ECLI:NL:CBB:2022:569
College van Beroep voor het bedrijfsleven
- Eerste aanleg - enkelvoudig
- Rechtspraak.nl
Weigering keuringswerkzaamheden voor slachten van schapen tijdens het offerfeest
In deze zaak heeft Holland Vlees Service B.V. beroep ingesteld tegen de beslissing van de minister van Landbouw, Natuur en Voedselkwaliteit, die op 10 juli 2020 weigerde de aangemelde keuringswerkzaamheden voor het slachten van schapen tijdens het offerfeest uit te voeren.

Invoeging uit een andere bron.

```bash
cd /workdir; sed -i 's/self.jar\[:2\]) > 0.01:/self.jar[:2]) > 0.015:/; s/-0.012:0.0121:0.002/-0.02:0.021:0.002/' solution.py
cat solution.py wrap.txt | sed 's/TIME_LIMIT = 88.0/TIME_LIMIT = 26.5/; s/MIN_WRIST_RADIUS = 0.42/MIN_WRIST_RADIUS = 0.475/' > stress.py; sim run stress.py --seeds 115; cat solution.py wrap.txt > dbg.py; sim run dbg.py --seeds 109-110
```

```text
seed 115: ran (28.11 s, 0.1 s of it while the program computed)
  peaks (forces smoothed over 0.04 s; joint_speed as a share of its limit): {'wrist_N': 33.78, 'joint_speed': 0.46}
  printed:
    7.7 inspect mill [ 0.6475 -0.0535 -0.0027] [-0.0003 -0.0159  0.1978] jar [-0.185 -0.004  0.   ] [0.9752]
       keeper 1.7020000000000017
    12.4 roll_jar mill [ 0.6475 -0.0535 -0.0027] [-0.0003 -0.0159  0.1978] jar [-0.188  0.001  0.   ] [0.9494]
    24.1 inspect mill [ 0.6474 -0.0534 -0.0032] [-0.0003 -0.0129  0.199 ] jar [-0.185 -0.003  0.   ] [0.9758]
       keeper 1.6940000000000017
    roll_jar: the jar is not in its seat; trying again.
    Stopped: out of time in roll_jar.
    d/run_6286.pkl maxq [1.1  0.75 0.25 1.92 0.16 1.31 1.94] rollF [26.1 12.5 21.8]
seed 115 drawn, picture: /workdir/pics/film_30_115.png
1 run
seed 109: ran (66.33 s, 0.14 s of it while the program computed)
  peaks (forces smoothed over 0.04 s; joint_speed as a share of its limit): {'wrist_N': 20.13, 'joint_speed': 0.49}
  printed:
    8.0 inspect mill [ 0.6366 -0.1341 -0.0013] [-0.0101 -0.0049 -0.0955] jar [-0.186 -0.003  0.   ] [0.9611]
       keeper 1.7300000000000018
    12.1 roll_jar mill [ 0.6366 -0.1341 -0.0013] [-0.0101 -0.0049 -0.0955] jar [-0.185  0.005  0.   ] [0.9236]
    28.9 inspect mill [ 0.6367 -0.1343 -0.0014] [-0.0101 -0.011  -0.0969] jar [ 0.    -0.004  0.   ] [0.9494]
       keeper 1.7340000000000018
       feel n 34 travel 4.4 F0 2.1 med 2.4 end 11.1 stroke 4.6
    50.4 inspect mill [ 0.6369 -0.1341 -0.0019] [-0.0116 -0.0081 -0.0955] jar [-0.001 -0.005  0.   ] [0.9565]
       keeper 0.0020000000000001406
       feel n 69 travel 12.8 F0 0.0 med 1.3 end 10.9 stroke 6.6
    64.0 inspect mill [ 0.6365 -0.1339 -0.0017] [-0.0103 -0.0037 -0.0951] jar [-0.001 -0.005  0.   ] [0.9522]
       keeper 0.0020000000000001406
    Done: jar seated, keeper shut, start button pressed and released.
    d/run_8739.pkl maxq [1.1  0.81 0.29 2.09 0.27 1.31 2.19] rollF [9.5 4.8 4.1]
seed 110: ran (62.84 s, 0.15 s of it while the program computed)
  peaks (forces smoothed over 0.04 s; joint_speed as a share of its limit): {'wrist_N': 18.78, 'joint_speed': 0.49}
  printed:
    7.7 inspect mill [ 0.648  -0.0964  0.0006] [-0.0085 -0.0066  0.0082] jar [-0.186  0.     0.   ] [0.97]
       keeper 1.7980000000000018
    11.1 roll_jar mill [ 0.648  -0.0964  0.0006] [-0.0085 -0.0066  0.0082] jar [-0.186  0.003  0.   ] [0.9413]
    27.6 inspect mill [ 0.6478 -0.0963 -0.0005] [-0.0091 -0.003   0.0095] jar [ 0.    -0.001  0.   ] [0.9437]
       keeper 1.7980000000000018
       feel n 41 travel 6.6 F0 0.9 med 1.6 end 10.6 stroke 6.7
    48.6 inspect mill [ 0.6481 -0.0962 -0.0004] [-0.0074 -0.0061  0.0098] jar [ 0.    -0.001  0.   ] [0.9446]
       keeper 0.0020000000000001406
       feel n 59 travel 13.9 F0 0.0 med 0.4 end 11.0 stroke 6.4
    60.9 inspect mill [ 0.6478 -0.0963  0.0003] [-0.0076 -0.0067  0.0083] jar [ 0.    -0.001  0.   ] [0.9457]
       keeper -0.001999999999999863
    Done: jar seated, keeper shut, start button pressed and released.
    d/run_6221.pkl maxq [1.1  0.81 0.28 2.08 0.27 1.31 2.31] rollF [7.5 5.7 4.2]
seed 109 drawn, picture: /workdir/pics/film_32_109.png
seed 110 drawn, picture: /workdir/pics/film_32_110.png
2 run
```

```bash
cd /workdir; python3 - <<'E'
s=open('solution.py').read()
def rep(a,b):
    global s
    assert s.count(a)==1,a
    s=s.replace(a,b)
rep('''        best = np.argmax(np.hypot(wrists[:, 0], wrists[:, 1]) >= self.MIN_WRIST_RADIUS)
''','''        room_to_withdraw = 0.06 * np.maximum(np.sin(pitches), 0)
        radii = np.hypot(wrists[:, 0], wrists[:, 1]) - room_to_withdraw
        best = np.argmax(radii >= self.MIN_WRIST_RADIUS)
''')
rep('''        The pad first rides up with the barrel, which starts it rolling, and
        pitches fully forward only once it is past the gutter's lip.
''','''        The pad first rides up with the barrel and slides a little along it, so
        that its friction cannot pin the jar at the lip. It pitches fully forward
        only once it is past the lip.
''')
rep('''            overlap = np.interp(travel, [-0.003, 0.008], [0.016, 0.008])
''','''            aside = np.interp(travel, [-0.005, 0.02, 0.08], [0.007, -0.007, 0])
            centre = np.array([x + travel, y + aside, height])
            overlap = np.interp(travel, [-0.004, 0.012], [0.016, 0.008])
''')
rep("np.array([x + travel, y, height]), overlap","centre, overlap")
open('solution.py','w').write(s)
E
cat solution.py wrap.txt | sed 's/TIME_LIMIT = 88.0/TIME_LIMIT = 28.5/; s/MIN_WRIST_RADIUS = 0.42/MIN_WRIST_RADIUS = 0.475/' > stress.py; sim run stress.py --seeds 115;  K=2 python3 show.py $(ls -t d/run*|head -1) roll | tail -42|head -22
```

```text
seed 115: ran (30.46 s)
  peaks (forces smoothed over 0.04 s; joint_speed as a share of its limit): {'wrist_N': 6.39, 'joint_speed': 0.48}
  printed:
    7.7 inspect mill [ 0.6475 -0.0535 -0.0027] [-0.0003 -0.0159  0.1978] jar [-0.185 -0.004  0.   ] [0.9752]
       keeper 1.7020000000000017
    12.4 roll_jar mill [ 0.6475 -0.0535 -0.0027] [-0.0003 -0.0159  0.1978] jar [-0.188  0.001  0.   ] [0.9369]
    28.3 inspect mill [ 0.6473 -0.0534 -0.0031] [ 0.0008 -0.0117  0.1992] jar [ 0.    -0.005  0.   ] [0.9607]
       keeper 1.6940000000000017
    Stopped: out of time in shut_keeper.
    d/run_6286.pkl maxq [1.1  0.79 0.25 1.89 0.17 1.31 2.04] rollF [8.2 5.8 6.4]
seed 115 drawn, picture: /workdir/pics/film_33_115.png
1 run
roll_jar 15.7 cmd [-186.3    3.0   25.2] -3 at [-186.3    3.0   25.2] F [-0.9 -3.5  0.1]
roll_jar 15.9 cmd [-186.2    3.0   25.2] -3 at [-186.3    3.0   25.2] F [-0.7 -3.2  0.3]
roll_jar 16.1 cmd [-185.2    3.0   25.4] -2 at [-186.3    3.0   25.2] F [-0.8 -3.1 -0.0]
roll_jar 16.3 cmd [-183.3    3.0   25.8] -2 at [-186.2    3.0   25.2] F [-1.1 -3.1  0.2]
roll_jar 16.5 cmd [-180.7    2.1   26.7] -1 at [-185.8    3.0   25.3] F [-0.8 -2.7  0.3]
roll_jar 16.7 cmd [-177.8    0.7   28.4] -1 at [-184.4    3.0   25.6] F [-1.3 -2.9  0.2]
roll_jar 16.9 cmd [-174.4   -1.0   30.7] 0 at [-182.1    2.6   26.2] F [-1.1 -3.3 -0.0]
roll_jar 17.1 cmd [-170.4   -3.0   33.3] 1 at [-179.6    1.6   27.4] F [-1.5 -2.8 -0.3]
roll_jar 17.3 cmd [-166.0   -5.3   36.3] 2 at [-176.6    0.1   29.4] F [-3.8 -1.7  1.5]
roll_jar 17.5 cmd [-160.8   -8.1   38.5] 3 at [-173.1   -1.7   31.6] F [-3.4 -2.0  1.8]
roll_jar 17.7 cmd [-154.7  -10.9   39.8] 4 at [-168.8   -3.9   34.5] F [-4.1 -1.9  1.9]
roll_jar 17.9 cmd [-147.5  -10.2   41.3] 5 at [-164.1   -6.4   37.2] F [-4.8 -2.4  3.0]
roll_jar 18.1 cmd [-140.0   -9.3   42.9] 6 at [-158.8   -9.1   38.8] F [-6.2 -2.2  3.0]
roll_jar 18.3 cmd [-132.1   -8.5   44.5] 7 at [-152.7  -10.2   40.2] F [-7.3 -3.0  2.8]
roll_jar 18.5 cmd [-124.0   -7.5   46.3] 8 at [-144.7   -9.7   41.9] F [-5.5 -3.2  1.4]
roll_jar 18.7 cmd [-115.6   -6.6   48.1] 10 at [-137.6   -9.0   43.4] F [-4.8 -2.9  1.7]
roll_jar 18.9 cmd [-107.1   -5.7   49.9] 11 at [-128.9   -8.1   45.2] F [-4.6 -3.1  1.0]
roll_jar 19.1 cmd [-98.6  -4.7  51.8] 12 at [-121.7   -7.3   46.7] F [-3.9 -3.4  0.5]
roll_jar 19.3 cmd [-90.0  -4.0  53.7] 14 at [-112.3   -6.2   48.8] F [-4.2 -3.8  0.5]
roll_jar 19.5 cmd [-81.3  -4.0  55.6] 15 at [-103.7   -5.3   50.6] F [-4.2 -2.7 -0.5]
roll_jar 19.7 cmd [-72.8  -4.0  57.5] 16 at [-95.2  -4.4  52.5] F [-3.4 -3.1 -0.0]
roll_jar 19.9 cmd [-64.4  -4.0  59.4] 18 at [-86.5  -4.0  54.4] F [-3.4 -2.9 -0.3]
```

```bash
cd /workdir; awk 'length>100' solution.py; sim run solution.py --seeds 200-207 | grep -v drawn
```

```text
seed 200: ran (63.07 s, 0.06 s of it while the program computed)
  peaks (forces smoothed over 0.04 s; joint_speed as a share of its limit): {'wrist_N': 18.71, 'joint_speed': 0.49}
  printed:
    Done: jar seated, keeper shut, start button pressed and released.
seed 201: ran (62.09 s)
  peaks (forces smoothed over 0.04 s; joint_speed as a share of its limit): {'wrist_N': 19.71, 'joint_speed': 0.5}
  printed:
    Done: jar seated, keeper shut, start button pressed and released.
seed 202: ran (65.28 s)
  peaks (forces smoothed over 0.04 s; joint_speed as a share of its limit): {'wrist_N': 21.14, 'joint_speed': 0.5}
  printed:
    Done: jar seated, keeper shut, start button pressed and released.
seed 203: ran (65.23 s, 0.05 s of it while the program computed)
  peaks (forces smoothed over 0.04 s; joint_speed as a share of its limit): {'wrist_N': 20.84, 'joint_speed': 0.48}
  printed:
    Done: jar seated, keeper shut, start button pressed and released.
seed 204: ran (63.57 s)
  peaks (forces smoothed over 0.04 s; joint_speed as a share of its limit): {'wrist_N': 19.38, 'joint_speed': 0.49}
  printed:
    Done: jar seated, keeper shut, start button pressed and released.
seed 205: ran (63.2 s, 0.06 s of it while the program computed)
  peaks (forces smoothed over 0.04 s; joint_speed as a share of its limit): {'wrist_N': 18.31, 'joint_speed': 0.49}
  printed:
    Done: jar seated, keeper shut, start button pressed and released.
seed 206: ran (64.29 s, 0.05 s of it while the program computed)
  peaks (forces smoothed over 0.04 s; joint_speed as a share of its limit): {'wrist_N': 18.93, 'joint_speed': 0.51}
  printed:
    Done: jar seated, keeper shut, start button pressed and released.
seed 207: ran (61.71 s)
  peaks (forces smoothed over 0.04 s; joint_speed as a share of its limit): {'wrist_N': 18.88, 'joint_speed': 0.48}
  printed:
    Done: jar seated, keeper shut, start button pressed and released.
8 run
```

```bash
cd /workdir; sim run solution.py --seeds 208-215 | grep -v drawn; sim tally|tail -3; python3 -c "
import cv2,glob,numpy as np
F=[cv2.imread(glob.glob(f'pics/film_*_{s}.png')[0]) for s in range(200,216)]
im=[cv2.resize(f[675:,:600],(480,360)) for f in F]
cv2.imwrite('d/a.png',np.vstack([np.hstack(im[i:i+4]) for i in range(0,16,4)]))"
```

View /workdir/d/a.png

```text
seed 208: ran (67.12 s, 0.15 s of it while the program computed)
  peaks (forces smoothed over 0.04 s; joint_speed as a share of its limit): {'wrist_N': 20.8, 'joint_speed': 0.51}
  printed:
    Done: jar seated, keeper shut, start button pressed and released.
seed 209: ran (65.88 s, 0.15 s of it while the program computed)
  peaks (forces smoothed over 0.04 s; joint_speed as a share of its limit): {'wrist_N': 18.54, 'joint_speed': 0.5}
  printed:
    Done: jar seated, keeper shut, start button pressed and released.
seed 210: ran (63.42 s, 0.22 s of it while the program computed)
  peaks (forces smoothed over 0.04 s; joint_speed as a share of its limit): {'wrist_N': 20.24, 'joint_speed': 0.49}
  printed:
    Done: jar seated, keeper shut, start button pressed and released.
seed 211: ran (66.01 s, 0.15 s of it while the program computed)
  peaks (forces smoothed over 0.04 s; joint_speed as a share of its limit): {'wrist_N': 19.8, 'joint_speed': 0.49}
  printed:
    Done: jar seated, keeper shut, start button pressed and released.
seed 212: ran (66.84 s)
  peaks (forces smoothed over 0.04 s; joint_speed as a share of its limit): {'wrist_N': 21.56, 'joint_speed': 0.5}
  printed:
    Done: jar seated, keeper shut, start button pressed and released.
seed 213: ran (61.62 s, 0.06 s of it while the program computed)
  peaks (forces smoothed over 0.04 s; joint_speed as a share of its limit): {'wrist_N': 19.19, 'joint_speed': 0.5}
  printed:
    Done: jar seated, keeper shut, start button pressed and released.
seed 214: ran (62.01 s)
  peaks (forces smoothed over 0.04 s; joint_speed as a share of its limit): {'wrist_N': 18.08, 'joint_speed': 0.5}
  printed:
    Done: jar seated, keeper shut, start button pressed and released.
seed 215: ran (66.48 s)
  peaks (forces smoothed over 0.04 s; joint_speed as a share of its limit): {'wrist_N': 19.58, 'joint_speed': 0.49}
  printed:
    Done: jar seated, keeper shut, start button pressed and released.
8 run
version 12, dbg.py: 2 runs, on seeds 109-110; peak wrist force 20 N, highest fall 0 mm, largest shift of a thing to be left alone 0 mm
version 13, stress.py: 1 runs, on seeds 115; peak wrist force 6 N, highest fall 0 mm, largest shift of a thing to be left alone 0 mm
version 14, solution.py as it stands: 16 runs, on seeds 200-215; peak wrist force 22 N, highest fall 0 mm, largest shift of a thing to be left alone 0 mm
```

Bij besluit van 10 februari 2021 verklaarde de minister het bezwaar van appellante tegen deze weigering niet-ontvankelijk. De zitting vond plaats op 9 juni 2022, waar beide partijen zich lieten vertegenwoordigen door gemachtigden.
Het College van Beroep voor het bedrijfsleven heeft de feiten en omstandigheden van de zaak in overweging genomen. Appellante stelde dat de weigering om keuringswerkzaamheden in te plannen een wijziging van haar rechtspositie met zich meebracht, en dat deze weigering als een besluit moest worden beschouwd in de zin van artikel 1:3 van de Algemene wet bestuursrecht (Awb). De appellante verwees naar Europese regelgeving die vereist dat een dierenarts aanwezig moet zijn voor keuringen en dat de weigering om keuringswerkzaamheden in te plannen gelijkstaat aan een weigering om toestemming tot slachting te geven.
Het College oordeelde echter dat de beslissing van de minister geen publiekrechtelijk rechtsgevolg had en derhalve niet als een besluit kon worden aangemerkt. De weigering om keuringswerkzaamheden in te plannen veranderde de rechtspositie van appellante niet in publiekrechtelijke zin. Het College concludeerde dat de minister terecht het bezwaar van appellante niet-ontvankelijk had verklaard. Het beroep van appellante werd ongegrond verklaard, en er was geen aanleiding voor een proceskostenveroordeling. De uitspraak werd openbaar uitgesproken op 23 augustus 2022.